Once they were finished, we put the harness back on the mammoth, and Wash and Professor Ochiba and William and I checked to make sure it wasn’t still causing problems. Roger slipped away before we finished without saying anything to me. I was relieved and worried at the same time. I didn’t think we could avoid each other for the whole two years of the expedition, but I wasn’t real eager to get started dealing with him right away, either.

I didn’t get a chance to talk to William that night about anything besides the mammoth and the harness spells. It was a bit frustrating, because the list of things I wanted to talk to him about was getting longer by the minute. I hadn’t had a
chance to tell him what his father had said at the good-bye dinner, and I was pretty sure he’d want to know as soon as possible. I wanted to ask him about the Aphrikan magic he’d obviously learned, and I wanted to talk to him about my dreams and the pendant Wash had given me.

As I lay down to sleep, it occurred to me that I hadn’t had one of those dreams in a long time, not since — I thought back. Not since late summer, out at the study center. I fingered the pendant through my nightdress, thinking hard.
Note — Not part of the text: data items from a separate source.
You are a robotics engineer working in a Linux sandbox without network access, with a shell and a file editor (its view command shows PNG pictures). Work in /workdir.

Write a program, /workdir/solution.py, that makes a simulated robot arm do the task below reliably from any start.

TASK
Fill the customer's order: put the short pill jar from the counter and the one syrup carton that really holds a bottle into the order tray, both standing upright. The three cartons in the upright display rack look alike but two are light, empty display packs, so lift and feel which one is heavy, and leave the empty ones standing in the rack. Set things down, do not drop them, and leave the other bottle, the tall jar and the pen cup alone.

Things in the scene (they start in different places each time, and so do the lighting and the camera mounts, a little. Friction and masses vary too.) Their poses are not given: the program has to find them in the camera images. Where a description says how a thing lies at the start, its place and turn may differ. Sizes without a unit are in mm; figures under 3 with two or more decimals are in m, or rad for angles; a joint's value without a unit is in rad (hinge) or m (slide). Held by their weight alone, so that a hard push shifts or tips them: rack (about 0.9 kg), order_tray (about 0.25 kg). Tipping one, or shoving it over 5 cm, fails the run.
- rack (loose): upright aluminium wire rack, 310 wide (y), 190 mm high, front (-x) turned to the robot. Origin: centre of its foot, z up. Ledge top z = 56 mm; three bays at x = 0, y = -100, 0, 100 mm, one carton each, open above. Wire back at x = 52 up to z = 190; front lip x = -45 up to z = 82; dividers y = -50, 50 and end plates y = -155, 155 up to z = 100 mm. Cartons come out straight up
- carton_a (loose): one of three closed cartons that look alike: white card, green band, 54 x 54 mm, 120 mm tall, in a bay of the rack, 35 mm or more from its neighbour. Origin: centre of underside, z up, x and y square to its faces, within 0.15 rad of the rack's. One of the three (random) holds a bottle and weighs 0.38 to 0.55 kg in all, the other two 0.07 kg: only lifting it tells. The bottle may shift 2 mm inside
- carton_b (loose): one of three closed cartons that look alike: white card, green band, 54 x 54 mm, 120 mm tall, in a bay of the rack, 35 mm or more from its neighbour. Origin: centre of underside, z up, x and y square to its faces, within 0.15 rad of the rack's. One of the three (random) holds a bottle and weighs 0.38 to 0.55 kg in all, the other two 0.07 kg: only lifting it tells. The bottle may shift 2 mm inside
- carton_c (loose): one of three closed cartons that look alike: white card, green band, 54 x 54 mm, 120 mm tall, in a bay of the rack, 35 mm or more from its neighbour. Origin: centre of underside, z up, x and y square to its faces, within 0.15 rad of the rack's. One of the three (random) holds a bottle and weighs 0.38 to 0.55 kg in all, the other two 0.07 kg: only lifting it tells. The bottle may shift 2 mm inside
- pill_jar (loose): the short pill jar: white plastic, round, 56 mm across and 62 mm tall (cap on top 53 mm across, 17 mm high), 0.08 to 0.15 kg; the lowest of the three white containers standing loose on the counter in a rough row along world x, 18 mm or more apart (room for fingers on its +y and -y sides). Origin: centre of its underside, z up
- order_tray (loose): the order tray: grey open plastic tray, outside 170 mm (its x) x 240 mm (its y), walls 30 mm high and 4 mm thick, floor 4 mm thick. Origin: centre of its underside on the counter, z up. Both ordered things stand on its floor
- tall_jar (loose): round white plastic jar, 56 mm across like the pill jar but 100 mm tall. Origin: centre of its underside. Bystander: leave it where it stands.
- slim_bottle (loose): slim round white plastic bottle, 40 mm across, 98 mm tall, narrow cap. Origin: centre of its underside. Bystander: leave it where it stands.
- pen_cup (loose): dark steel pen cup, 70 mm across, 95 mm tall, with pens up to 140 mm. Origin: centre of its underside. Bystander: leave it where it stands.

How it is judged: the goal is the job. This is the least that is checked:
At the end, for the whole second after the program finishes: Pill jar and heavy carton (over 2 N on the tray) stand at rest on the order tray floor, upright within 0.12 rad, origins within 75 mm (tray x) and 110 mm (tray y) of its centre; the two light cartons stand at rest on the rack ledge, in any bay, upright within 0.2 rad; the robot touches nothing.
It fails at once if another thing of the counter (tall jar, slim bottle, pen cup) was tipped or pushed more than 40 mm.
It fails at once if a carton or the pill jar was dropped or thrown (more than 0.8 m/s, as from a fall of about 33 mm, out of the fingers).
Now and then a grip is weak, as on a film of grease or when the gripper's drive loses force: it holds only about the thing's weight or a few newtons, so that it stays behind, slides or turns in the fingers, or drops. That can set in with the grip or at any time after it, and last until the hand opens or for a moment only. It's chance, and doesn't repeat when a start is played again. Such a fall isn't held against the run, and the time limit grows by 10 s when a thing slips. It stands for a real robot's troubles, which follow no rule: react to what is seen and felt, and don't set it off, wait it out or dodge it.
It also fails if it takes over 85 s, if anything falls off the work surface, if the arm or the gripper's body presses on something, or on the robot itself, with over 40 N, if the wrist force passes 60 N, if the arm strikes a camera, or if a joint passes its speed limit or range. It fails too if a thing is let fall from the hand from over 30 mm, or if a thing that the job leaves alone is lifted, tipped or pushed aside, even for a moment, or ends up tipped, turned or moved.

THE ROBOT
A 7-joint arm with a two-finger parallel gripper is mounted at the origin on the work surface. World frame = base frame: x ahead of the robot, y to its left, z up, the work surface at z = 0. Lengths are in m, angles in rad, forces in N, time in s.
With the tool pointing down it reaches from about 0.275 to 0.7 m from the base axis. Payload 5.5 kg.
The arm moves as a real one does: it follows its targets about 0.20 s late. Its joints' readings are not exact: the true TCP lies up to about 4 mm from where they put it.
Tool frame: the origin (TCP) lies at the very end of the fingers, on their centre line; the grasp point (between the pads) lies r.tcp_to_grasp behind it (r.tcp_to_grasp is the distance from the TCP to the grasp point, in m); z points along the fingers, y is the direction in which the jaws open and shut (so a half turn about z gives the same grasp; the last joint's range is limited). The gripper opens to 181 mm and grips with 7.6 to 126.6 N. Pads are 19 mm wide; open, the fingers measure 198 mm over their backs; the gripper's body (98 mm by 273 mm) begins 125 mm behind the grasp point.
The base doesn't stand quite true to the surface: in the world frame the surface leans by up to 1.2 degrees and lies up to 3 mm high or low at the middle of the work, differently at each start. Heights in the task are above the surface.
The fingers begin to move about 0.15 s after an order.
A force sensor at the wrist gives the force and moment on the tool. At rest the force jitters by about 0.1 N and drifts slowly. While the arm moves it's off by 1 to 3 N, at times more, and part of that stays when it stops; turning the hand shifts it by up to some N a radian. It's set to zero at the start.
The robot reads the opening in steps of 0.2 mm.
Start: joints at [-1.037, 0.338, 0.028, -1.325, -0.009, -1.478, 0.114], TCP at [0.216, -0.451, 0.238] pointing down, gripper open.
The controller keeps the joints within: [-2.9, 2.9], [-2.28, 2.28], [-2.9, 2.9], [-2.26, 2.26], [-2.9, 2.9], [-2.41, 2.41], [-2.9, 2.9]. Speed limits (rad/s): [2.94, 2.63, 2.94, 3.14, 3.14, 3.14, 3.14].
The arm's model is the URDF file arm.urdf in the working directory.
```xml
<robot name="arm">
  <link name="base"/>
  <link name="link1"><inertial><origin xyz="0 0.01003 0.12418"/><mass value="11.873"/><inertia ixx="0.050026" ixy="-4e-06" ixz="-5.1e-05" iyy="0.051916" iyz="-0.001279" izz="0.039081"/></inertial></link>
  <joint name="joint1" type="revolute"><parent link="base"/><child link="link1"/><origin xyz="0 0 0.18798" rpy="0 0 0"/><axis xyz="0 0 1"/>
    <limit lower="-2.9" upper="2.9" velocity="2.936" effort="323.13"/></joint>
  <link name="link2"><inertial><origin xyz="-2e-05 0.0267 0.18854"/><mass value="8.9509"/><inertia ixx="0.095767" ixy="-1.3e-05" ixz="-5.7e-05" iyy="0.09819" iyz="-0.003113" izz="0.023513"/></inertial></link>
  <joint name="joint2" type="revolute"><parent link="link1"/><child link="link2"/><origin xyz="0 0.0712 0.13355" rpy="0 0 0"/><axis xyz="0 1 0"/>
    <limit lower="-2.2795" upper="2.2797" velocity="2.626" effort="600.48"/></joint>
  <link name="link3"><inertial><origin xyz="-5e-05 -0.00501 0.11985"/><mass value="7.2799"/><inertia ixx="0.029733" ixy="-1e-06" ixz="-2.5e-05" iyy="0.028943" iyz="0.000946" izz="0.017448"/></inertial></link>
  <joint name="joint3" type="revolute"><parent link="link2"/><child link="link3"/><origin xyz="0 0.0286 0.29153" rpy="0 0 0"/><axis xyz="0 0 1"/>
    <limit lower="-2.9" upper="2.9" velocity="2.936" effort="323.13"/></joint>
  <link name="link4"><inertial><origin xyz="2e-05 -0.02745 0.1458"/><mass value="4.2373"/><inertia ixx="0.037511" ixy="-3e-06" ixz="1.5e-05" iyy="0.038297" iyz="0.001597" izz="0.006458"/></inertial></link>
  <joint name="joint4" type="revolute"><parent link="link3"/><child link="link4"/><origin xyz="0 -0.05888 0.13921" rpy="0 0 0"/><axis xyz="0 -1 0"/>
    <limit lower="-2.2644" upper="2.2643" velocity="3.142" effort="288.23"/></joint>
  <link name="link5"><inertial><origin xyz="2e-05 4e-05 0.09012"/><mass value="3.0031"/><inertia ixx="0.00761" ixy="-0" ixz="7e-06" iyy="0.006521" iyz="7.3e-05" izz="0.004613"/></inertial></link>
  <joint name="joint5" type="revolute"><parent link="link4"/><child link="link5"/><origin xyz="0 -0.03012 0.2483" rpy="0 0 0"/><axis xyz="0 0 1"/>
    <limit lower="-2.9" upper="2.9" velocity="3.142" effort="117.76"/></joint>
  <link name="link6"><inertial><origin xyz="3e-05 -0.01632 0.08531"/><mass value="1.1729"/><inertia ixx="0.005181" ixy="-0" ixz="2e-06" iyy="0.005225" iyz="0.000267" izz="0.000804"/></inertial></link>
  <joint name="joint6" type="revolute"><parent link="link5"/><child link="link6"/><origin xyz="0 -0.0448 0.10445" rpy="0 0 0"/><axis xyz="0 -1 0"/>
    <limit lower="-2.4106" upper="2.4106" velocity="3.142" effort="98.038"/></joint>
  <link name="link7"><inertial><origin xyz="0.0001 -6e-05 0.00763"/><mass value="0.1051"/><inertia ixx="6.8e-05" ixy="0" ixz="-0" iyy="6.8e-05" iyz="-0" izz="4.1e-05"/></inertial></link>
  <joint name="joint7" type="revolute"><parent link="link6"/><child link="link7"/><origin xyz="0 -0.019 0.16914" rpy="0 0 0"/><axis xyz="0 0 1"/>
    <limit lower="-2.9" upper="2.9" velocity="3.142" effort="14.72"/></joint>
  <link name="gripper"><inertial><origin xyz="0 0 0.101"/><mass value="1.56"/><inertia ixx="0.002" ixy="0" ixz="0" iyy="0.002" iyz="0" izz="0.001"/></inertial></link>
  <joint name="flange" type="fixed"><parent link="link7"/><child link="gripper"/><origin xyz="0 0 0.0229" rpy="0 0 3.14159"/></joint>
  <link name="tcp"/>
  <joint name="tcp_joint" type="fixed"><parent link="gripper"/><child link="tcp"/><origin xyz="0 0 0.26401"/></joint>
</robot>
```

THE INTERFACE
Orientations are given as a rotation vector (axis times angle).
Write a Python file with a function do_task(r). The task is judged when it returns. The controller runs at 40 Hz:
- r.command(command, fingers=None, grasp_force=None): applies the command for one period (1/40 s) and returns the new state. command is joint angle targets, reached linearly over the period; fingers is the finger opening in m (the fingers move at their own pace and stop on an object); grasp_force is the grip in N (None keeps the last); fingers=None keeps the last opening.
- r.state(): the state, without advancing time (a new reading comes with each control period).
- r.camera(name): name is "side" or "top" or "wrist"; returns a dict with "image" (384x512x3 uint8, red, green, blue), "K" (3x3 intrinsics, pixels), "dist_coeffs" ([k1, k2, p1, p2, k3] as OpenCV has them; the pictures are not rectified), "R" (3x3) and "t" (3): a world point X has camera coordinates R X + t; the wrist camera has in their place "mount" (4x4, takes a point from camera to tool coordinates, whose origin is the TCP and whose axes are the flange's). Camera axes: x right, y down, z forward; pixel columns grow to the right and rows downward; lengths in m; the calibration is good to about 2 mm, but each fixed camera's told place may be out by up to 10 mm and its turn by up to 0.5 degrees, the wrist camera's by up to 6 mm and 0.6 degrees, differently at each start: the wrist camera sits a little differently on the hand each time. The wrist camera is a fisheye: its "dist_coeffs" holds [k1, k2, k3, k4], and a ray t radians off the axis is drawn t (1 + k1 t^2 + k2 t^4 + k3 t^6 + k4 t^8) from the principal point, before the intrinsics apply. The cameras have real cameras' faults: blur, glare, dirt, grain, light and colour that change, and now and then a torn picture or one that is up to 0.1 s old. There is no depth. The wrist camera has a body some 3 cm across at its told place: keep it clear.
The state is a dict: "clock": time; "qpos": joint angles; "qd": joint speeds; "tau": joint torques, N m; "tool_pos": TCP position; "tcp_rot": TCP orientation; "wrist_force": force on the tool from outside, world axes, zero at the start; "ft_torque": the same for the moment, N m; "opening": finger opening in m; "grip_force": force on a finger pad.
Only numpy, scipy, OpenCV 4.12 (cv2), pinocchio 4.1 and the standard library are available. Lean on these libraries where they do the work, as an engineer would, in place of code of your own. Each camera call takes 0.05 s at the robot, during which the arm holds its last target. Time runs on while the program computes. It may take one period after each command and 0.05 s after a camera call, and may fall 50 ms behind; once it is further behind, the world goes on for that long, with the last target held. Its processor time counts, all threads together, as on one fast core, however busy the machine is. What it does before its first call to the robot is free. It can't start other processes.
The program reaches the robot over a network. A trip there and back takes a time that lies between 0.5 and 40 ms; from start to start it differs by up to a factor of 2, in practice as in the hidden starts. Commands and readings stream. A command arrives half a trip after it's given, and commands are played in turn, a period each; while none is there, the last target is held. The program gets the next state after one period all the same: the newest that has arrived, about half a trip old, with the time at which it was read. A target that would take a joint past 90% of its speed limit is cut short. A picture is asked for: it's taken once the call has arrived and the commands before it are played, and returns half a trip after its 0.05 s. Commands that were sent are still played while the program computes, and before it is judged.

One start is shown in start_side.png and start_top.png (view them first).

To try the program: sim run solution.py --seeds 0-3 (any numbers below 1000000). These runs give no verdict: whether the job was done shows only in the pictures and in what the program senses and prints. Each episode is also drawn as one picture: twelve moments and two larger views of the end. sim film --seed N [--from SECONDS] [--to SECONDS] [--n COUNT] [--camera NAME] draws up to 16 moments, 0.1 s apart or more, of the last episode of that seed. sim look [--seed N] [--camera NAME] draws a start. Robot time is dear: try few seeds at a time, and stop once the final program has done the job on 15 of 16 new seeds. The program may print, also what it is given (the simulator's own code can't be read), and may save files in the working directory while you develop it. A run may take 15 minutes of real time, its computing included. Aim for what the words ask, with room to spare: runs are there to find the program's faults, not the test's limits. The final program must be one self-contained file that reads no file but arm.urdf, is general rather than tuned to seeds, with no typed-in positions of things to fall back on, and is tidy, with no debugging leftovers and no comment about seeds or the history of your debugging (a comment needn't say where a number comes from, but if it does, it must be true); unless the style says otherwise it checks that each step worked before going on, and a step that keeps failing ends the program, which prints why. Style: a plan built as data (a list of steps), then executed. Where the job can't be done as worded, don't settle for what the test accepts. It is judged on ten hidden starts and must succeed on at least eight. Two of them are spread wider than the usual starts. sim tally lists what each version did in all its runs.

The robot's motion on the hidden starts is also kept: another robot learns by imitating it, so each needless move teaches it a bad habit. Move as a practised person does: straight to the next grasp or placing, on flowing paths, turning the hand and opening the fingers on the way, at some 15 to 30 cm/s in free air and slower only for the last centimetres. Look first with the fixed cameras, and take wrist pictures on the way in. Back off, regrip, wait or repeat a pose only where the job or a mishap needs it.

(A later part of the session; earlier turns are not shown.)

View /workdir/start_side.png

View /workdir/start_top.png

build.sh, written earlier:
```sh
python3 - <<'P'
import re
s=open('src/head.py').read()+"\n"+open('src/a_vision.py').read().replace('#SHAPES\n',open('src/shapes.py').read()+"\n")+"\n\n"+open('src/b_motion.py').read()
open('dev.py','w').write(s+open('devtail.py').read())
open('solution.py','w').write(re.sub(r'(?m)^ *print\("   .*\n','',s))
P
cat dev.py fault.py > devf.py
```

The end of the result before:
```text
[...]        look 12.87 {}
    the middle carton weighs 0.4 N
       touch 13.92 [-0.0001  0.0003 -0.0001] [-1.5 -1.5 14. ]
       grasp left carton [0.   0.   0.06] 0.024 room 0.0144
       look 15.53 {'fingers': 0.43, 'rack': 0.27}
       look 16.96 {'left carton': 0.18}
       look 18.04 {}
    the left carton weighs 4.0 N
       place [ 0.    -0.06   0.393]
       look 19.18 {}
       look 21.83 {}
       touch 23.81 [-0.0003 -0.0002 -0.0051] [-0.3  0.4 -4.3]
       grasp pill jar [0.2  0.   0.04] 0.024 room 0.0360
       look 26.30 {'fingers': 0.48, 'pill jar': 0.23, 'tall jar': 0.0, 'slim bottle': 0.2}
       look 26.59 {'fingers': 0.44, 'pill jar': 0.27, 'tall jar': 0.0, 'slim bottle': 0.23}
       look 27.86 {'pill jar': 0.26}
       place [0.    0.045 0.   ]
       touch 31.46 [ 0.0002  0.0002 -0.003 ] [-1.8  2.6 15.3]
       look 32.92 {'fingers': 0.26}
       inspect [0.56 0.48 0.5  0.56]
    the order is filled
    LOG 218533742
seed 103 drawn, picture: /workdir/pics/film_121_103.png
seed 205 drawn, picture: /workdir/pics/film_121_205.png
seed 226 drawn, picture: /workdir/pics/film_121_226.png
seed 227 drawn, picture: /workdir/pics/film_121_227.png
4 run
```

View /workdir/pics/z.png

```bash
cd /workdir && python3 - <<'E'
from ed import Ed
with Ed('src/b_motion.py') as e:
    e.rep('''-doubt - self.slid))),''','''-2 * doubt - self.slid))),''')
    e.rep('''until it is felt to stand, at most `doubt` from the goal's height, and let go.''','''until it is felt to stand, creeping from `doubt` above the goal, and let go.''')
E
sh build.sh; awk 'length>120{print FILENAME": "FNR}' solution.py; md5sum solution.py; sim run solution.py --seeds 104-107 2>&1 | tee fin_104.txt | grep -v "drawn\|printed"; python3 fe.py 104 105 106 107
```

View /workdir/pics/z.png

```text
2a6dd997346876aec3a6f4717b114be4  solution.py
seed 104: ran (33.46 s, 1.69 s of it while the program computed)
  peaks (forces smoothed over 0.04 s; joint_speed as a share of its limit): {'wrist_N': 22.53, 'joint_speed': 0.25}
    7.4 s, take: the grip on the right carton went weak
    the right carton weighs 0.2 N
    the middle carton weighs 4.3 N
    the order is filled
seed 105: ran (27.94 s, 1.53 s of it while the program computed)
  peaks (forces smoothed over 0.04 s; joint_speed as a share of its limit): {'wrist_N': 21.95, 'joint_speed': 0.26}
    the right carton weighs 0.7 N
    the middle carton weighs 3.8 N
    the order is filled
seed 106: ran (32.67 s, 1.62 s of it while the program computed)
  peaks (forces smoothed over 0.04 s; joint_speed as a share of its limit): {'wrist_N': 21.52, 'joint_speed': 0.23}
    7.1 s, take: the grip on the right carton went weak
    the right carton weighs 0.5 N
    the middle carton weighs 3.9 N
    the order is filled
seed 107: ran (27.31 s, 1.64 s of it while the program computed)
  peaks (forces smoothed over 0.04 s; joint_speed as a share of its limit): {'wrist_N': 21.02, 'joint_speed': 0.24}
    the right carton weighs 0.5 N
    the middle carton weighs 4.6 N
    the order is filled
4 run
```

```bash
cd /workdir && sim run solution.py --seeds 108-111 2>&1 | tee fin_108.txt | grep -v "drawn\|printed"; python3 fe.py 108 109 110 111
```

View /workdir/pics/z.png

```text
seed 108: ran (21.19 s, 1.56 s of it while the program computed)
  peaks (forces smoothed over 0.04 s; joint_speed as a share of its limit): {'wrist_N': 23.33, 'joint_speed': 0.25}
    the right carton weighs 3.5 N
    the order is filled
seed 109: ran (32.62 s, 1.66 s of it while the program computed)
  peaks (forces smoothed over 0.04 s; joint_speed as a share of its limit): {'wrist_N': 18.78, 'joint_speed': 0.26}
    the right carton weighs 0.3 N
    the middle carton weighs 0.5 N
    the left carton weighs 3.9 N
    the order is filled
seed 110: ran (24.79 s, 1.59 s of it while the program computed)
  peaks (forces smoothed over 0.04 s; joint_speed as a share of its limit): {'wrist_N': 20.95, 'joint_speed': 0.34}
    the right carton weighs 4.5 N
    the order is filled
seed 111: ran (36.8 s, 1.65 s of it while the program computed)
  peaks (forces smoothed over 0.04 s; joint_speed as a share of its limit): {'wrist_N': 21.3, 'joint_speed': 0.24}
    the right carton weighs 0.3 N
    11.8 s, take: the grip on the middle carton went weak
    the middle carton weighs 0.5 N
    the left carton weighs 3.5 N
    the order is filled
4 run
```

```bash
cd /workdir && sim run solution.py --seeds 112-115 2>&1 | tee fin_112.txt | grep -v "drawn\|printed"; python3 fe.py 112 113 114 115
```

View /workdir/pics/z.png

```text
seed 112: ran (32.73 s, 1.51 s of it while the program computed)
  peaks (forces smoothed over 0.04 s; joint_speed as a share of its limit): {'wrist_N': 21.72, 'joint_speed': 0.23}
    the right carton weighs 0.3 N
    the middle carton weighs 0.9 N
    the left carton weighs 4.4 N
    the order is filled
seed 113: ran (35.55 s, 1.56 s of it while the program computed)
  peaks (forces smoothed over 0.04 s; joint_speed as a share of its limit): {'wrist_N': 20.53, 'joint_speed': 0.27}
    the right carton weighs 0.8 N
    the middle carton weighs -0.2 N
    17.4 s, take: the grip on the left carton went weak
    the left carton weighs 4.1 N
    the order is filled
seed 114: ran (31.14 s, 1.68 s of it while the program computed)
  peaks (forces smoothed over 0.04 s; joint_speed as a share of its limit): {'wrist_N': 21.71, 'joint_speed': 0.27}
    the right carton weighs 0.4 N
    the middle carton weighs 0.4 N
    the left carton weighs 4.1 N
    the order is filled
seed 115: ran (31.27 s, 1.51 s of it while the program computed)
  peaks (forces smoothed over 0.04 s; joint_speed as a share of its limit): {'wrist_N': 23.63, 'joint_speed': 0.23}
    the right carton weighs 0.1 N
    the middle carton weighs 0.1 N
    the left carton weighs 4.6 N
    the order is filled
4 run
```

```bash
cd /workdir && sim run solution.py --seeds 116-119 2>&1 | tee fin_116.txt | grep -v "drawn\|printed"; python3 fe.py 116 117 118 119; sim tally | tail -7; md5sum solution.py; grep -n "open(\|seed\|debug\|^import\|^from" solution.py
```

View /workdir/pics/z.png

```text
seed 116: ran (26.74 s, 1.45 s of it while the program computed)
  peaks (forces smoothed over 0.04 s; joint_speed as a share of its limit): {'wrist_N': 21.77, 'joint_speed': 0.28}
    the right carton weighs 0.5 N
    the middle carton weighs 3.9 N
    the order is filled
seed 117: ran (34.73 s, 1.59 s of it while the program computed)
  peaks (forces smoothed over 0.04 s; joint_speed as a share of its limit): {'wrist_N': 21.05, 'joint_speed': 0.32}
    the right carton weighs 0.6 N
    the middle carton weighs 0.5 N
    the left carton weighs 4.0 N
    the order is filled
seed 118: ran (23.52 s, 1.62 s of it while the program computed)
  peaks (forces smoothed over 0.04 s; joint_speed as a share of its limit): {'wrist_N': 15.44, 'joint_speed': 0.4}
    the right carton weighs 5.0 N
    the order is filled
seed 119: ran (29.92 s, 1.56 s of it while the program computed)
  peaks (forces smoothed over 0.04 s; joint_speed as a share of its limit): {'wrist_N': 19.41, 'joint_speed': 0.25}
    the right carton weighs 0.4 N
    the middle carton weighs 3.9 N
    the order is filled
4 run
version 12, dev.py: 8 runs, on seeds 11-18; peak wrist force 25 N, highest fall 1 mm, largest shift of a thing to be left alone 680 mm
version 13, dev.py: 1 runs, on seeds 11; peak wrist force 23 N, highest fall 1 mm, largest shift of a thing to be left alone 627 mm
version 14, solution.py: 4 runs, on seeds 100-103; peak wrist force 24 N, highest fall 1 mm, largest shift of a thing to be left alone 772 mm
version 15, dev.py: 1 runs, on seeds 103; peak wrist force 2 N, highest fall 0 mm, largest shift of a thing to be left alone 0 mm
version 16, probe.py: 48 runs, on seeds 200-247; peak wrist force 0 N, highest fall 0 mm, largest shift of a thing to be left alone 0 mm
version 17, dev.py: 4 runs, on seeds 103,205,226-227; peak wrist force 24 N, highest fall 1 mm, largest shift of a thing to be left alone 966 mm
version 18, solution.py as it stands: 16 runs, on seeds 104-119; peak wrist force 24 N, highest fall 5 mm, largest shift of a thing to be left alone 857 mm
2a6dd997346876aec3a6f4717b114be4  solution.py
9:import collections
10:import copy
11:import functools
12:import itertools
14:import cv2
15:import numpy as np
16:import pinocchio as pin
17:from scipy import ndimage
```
I’d been using my world-sensing regularly, and I’d practiced up doing my Avrupan spells properly. I’d meant to look more closely at the spells around the pendant, but except for that one time, right after I talked to Wash, I hadn’t done so. And it wasn’t the first time I’d forgotten, either.

I thought about that for a minute, and I thought about all the don’t-notice-it spells in the last couple of layers around the pendant. Then I reached up and pulled the leather cord that held the pendant up and off my head.

There wasn’t much light in the tent, just a little bit that leaked in from the fire outside. Mrs. Wilson and Sergeant Amy were already asleep, and I didn’t want to wake them by lighting a lantern, but I didn’t really need to. I wasn’t planning to look at the pendant with my eyes.

Slowly, I started the concentration exercise Professor Ochiba had taught me back in day school. When I was calm and centered, I let my world-sensing go just a little, just enough to feel the pendant and the layers of spells around it.

Before, I’d always studied the pendant as a whole thing, partly because that was the way I thought of it and partly
because that was the way Aphrikan magic looked at most things. But the pendant and the spells weren’t just one thing. Nothing ever was, really.

What other things is this?
I thought, and started a mental list of everything I could think of. The pendant was an ornament, a necklace. It was an Aphrikan teaching tool — I knew that from what Wash had told me. It was a physical thing (the robin’s-egg whorl of wood) plus a bunch of magic things (the spells that wrapped it). I paused and considered on that for a minute. A
bunch
of spells — not just one layer wrapped around a core, but lots of layers, like an onion.

The pendant gave me dreams … I stopped again. That was what it
did
, not what it
was
. That was where I’d gone wrong the last time I thought about it. I needed to understand what it was, really understand it, before I got to fussing about what it did.